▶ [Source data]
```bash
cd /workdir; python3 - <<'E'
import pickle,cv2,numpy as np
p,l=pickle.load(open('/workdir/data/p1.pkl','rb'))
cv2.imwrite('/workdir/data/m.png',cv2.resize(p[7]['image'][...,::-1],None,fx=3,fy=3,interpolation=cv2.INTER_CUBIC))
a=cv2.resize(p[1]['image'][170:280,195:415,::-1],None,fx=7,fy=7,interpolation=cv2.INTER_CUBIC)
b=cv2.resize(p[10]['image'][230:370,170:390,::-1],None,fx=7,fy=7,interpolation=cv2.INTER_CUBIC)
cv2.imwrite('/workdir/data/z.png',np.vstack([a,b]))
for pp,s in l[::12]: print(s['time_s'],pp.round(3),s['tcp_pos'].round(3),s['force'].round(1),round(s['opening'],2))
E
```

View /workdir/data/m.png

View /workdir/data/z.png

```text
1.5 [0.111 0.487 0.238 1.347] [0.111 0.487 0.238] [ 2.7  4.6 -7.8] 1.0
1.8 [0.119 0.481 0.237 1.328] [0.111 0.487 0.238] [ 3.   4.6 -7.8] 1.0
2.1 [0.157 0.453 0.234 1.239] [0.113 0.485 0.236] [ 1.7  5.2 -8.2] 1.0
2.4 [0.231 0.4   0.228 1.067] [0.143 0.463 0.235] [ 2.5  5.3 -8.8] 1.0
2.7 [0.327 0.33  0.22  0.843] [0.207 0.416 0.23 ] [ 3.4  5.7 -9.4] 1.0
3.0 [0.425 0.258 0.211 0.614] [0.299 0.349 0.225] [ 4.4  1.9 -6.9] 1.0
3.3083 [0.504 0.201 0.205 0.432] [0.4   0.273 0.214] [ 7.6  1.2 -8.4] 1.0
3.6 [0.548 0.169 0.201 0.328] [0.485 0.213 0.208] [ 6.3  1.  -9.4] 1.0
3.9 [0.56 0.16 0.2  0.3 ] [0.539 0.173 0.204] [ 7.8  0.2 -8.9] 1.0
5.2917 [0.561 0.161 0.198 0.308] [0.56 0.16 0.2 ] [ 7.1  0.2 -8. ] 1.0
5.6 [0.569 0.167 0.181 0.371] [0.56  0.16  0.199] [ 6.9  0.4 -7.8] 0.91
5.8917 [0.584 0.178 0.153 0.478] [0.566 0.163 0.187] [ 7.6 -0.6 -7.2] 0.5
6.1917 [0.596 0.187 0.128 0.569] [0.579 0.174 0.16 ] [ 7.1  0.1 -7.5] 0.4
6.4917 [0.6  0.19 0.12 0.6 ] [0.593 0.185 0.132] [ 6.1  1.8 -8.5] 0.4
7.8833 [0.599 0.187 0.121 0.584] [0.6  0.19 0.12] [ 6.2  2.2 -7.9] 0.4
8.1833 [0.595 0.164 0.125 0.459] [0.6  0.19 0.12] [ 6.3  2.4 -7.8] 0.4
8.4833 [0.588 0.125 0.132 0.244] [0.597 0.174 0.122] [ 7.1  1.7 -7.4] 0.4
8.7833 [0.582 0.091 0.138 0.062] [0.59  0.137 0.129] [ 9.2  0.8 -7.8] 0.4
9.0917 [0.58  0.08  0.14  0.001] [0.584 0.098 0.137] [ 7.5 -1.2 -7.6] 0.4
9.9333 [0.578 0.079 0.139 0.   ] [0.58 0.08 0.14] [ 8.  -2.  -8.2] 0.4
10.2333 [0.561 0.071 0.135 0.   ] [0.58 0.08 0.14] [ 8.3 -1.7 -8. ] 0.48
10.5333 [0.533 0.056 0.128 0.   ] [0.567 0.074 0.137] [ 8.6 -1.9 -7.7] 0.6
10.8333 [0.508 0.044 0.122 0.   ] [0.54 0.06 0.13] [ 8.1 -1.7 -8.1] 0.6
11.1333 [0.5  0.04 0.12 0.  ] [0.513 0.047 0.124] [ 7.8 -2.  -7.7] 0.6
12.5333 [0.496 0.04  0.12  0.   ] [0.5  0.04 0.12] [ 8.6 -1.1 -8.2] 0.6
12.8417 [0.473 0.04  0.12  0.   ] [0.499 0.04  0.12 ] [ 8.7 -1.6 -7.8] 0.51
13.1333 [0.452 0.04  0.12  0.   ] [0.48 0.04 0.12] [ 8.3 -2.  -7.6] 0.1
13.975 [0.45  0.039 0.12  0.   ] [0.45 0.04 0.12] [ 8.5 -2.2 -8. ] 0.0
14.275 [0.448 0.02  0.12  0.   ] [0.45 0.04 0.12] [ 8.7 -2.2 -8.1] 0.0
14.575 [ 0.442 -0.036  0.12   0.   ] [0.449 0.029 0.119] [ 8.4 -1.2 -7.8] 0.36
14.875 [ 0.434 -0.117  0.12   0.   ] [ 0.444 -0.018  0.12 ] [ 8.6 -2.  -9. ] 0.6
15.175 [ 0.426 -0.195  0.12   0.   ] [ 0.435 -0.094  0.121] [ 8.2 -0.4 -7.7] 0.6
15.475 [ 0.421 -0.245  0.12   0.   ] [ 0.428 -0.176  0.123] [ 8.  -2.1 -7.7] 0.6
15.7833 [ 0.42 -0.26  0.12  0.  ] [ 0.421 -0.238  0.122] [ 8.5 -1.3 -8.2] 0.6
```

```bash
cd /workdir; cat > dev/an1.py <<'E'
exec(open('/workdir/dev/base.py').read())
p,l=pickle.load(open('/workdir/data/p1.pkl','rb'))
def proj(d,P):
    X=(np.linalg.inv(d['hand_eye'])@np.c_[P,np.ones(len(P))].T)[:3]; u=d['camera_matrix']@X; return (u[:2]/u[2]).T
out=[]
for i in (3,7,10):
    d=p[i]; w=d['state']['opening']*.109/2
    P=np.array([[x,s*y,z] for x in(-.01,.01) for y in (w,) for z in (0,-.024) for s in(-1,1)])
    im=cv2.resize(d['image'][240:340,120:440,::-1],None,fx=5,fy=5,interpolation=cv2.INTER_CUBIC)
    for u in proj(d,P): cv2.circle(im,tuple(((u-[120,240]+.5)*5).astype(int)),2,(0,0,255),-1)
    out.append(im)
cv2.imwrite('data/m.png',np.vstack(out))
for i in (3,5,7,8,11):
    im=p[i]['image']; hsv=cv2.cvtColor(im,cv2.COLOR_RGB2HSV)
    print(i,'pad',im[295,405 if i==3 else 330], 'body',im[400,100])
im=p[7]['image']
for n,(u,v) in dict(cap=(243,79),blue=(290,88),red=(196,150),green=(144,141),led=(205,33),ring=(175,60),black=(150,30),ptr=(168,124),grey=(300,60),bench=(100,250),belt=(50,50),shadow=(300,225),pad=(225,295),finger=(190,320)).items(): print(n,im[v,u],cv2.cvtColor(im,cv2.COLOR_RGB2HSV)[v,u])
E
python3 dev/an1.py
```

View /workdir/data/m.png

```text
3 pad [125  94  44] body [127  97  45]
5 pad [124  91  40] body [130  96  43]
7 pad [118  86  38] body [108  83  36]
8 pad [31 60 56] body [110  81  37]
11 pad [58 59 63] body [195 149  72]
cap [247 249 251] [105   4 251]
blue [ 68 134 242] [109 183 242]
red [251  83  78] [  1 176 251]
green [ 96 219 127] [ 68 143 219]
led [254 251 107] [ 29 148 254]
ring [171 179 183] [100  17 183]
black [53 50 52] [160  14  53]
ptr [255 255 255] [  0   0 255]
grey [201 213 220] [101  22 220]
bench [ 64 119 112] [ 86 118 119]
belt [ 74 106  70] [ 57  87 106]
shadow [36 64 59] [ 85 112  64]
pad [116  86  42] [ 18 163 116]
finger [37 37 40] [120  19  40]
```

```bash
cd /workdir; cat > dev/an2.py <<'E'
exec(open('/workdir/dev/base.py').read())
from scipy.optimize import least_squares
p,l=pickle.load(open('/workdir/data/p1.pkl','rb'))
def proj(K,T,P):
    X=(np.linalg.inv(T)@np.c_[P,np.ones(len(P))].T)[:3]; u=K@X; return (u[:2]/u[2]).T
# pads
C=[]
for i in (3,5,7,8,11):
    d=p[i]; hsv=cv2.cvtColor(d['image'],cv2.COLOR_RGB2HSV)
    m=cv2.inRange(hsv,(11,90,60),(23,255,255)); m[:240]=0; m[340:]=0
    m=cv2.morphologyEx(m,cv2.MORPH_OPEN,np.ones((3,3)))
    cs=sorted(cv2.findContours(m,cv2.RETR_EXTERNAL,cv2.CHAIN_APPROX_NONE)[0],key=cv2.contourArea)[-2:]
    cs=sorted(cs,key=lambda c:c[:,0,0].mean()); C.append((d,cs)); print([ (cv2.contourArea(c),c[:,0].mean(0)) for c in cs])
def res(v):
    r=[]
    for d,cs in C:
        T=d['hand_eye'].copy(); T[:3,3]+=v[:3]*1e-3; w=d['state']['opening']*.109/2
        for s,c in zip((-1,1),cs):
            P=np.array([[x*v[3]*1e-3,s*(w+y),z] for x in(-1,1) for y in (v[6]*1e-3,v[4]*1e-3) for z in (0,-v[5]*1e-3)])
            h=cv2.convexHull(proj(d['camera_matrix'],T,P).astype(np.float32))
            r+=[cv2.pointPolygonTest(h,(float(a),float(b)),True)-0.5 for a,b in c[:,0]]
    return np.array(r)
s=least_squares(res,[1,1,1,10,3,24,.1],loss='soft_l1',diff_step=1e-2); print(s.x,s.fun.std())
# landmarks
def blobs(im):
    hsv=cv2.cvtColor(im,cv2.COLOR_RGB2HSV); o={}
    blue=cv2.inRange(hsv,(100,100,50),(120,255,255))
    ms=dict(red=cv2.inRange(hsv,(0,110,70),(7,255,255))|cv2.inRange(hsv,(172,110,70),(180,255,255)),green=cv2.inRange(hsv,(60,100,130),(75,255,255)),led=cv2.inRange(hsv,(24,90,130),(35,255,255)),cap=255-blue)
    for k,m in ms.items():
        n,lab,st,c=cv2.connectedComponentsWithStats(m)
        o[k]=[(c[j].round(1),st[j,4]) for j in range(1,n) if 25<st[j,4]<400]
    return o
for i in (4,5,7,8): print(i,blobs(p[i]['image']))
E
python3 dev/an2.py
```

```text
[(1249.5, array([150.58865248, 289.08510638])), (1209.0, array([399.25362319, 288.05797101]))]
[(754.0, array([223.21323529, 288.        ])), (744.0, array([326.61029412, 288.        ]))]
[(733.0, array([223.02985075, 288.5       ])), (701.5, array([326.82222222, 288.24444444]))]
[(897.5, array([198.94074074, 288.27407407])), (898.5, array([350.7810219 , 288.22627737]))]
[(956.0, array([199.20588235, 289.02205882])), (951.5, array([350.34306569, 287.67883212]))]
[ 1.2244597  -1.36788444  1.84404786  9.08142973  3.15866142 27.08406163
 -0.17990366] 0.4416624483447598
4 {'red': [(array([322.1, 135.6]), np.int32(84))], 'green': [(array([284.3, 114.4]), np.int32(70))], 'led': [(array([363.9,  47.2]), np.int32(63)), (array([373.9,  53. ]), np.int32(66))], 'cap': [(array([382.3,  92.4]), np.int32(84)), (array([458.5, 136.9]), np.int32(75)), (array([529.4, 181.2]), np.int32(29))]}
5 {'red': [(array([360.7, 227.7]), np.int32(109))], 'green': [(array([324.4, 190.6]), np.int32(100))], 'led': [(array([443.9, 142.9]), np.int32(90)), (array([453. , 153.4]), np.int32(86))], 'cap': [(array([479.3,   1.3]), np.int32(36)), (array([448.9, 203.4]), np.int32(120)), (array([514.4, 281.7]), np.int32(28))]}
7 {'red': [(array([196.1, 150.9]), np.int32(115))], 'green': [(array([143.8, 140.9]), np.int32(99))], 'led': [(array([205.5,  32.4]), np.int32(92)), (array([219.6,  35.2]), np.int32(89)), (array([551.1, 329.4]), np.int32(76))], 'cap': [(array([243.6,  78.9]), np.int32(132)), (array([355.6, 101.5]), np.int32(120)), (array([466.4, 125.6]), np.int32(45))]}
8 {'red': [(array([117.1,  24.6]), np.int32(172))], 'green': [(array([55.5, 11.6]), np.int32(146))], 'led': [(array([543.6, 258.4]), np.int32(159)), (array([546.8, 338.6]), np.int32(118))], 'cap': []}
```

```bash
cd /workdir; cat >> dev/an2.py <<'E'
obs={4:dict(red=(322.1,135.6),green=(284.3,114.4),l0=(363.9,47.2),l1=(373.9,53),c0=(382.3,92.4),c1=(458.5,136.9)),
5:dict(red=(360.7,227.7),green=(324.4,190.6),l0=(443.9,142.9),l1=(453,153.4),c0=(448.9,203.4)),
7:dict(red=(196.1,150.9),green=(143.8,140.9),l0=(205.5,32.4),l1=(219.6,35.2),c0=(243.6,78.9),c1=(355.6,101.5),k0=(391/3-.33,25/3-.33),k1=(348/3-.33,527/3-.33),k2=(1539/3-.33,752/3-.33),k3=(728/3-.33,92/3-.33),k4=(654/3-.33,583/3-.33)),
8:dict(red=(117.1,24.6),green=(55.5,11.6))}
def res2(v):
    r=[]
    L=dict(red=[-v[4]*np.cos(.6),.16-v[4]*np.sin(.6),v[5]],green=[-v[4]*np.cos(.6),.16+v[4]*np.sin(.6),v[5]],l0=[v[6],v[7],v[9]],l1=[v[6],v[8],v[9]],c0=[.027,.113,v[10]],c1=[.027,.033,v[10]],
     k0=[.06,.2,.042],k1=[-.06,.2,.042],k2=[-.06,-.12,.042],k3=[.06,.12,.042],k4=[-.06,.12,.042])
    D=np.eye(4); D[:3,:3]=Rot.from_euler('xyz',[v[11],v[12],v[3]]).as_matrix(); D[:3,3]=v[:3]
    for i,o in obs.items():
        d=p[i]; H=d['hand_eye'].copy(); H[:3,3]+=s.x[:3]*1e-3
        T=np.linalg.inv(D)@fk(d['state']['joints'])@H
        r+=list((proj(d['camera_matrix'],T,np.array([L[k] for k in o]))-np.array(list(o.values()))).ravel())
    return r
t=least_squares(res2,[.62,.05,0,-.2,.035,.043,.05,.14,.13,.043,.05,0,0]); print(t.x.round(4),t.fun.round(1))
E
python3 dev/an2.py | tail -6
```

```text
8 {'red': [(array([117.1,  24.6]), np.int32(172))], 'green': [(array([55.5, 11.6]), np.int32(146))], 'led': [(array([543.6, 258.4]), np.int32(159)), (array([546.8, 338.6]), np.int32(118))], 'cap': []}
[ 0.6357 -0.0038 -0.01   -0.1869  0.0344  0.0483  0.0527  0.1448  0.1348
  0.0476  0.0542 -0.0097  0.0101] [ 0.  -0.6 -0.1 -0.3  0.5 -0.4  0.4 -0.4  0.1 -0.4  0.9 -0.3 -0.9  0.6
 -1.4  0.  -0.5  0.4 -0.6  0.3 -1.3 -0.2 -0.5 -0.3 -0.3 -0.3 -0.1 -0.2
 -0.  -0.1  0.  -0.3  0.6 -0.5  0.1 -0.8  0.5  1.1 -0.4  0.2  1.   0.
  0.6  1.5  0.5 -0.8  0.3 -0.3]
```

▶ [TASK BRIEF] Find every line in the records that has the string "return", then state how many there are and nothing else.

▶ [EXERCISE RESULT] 5